The same strategy applies to how Apple designs products. You can notice how the simplicity of their product and packaging is based on subtracting extraneous features.
The subtraction rules carry over to many aspects of life, including how reducing distractions can increase productivity, for example. If your phone causes distractions, try enabling the “Do Not Disturb” mode for a day and only respond to emails and messages twice a day.
If you’ve heard of Marie Kondo, she’s a decluttering and tidying consultant who builds an empire on subtraction consulting.
From growing clutter in our dwellings to built-up complexity, evidence of the additive is all around us. Evidence of subtraction, however, is less so.
It’s counterintuitive to think in “subtractions” and “negatives,” but we can make it intuitive by having a rule of thumb based on not doing stuff instead of doing stuff. For example, I’m an introvert, and I am well aware of my weakness. It has not been easy to grow my network by being social at cocktail parties or major events when I am among people I don’t already know. I have to make an effort to meet new people in social settings, and working on becoming an extrovert is an impossible undertaking. But if I work on what I should not be doing, the transformation becomes a bit easier. So to grow my network, I find it easier to focus on moving away from becoming an introvert as much as I can. I do this by developing small habits and tiny achievable goals such as not limiting my social exposure, identifying a connection when I meet or talk to new people, etc. I can think of ways to expose myself better than simply setting one big goal or trying to be a person I am not.
If we focus on what not to do, we’re right most of the time. The core concept is to try and think in opposites. If we make sure we don’t do certain things, we can increase our chances for success.

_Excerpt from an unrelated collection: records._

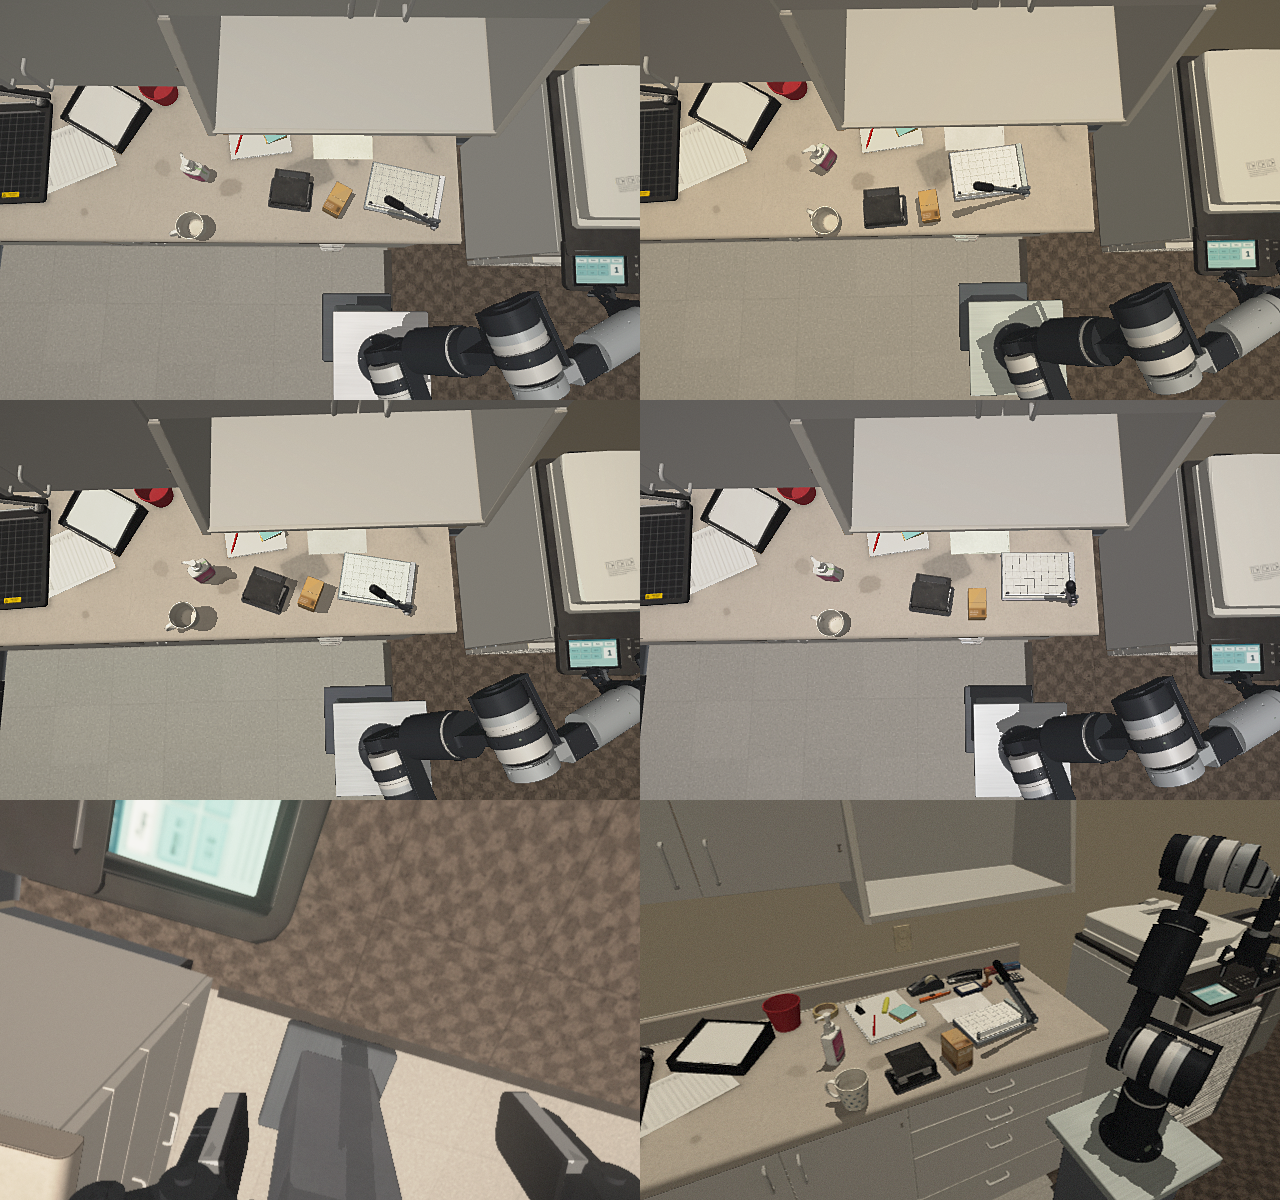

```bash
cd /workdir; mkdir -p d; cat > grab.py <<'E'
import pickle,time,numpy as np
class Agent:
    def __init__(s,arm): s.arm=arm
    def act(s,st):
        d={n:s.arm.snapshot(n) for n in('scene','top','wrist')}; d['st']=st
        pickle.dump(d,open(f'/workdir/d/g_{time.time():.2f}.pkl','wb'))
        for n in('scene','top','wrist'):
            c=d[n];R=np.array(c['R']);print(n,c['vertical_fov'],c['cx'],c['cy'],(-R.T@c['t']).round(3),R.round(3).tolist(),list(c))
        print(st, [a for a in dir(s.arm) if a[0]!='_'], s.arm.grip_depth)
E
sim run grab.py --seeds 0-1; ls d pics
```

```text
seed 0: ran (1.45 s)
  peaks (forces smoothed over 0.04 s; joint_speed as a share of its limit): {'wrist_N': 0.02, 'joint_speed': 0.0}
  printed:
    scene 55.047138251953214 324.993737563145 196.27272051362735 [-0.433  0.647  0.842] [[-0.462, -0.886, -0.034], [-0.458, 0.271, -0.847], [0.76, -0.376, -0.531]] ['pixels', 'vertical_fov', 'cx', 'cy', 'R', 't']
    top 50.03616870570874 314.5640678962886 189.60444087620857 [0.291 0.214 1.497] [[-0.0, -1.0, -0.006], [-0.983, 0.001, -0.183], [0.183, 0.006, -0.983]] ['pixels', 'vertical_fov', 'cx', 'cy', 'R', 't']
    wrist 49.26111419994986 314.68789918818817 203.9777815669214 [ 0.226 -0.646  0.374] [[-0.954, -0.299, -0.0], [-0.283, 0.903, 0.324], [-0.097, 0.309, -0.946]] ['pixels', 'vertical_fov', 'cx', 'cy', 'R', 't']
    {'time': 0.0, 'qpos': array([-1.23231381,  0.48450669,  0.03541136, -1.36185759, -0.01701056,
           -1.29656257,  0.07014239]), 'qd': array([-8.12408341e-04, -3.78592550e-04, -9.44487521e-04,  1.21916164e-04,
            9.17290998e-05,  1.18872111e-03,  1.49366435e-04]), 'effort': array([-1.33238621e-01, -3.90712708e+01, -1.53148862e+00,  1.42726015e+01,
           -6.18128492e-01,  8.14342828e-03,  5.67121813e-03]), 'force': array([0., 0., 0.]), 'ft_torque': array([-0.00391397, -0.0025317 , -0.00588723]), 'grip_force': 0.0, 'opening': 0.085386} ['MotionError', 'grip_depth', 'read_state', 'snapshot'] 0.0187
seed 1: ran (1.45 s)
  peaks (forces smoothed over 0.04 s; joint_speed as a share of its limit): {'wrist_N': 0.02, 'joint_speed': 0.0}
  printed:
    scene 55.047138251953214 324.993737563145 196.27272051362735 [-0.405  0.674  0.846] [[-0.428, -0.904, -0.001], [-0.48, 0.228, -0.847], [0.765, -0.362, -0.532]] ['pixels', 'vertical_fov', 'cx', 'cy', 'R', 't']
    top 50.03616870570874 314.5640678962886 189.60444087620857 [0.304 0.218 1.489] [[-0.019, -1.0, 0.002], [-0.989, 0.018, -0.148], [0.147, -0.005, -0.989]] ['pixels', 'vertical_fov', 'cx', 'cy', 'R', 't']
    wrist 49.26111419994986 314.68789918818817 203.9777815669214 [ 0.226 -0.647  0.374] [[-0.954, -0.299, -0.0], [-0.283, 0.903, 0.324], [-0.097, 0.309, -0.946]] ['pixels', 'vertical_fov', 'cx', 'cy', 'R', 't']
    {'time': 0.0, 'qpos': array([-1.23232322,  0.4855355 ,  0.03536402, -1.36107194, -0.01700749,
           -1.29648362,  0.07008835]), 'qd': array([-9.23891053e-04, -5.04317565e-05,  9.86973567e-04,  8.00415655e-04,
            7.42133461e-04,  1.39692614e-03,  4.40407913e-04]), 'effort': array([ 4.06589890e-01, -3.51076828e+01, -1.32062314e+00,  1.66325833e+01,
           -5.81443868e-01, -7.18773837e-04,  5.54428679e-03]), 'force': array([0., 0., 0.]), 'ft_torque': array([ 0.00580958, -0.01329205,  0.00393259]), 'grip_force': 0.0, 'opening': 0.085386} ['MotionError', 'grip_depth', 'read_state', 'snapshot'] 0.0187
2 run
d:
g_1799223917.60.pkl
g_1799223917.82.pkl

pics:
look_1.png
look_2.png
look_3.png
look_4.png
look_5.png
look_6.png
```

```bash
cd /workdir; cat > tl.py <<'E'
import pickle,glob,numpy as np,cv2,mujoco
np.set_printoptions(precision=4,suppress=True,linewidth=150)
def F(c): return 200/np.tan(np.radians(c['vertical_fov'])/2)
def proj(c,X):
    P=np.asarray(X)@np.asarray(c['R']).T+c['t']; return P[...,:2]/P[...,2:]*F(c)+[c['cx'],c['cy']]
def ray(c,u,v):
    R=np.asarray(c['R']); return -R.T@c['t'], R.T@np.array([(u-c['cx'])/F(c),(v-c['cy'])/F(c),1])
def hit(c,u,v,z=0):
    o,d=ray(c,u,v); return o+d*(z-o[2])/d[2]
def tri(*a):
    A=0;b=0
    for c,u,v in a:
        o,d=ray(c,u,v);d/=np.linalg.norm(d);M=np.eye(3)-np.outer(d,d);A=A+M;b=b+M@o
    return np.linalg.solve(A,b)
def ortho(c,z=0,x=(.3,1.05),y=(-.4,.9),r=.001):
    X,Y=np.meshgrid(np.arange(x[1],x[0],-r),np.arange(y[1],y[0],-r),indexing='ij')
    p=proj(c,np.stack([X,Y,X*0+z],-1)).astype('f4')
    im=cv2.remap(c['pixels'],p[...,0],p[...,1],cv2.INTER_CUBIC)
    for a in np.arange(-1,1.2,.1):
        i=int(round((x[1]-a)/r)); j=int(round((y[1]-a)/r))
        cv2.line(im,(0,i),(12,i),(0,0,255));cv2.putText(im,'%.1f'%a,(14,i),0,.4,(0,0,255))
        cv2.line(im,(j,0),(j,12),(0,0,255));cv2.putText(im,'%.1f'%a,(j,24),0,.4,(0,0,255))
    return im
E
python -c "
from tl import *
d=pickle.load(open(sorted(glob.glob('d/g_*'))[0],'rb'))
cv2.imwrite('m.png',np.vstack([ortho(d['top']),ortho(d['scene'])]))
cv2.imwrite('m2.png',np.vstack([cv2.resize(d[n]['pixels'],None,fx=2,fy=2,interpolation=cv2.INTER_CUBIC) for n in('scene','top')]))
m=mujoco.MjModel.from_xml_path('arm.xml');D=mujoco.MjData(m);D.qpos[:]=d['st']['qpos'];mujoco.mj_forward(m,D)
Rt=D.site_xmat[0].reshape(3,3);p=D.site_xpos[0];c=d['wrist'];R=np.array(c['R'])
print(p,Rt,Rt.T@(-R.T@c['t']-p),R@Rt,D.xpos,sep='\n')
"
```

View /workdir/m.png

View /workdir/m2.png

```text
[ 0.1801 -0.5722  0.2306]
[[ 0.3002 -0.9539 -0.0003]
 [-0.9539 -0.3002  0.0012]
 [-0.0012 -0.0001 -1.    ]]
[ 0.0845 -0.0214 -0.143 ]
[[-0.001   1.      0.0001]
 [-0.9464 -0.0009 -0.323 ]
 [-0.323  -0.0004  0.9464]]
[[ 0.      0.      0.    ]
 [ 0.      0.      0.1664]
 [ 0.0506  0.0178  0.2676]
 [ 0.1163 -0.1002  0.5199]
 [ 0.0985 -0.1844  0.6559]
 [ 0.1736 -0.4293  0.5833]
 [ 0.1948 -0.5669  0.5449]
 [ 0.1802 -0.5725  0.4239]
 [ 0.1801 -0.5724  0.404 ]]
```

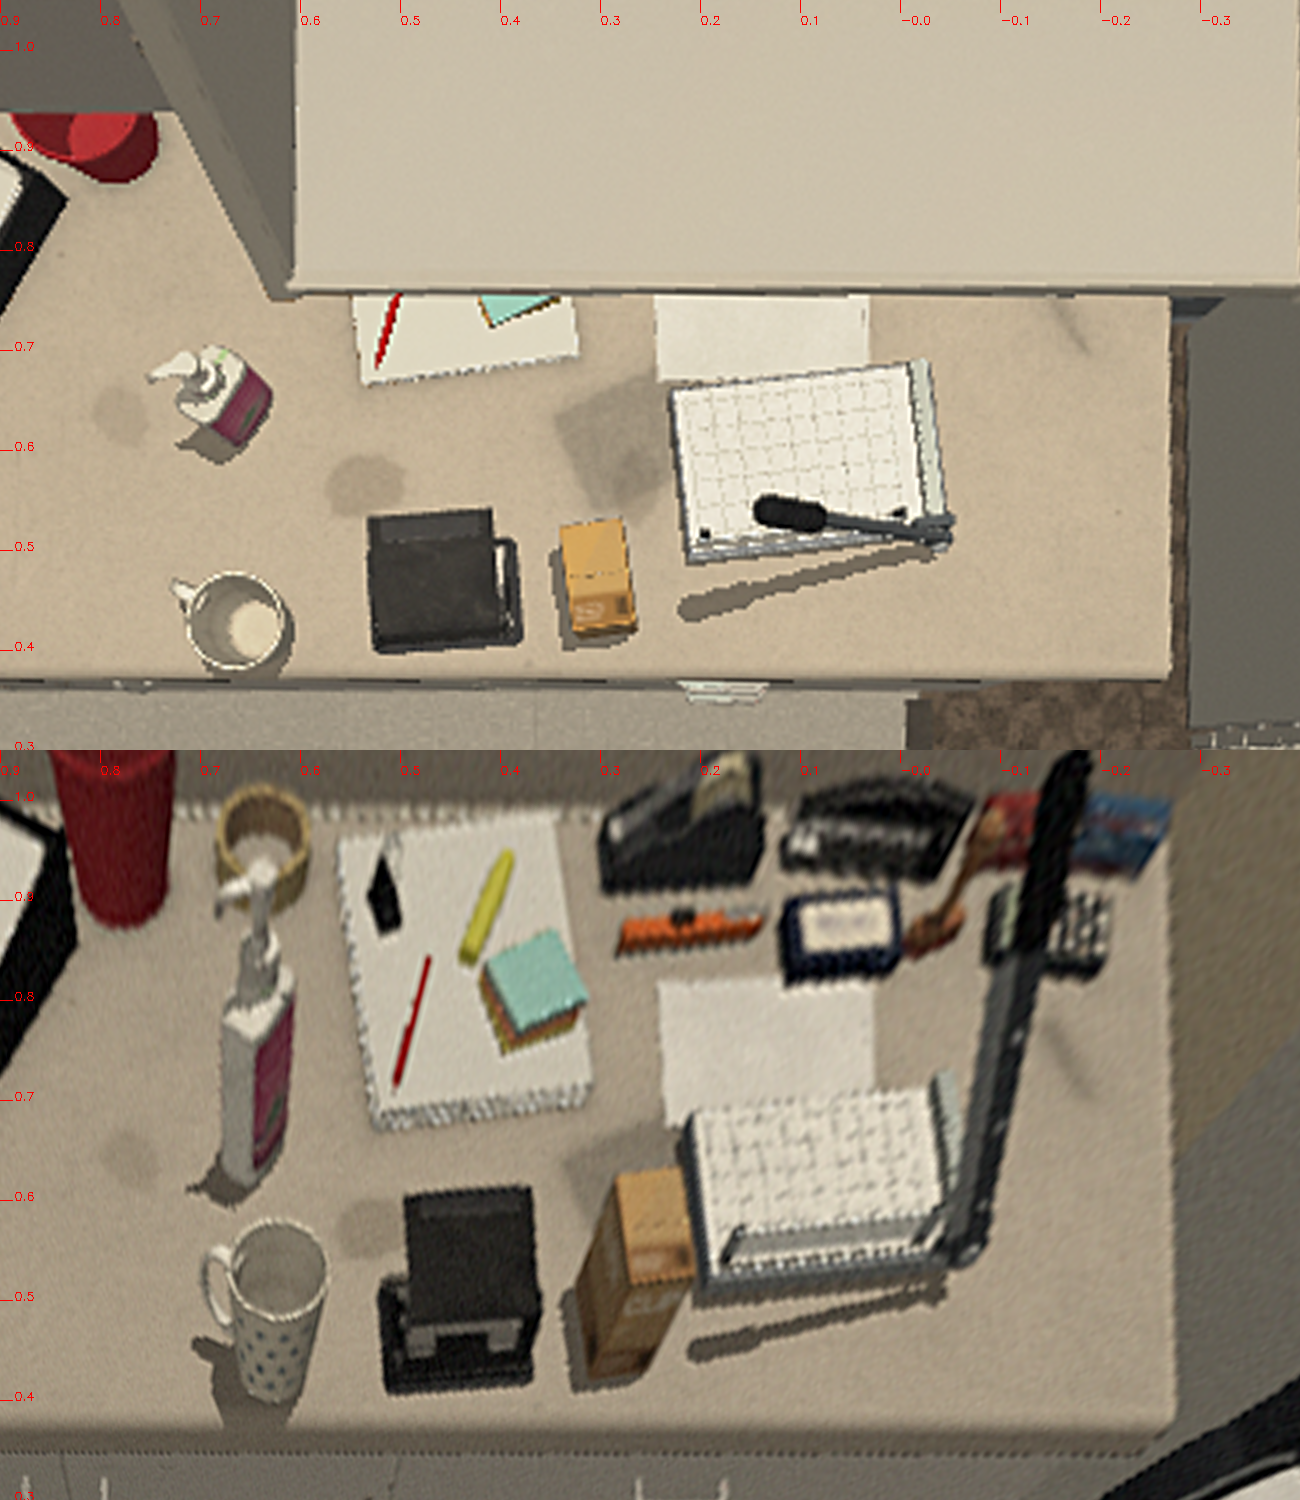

Putting the Rules Together
I haven’t caught a big break in my life yet. However, my professional life isn’t over yet by a long shot. This may still happen, but should I be waiting and hoping to catch that big “lucky” break one day? No!
I’ve had my ups and downs, and in my life as an entrepreneur, I had lots more downs than ups. However, the compounded effect of “small” but guaranteed ups has gradually added to the equivalent of a sizable (not yet big) break. Had I known and applied these 8 rules earlier in my life, many of my downs could have been averted, and I would have accumulated a sizeable benefit much earlier in my life.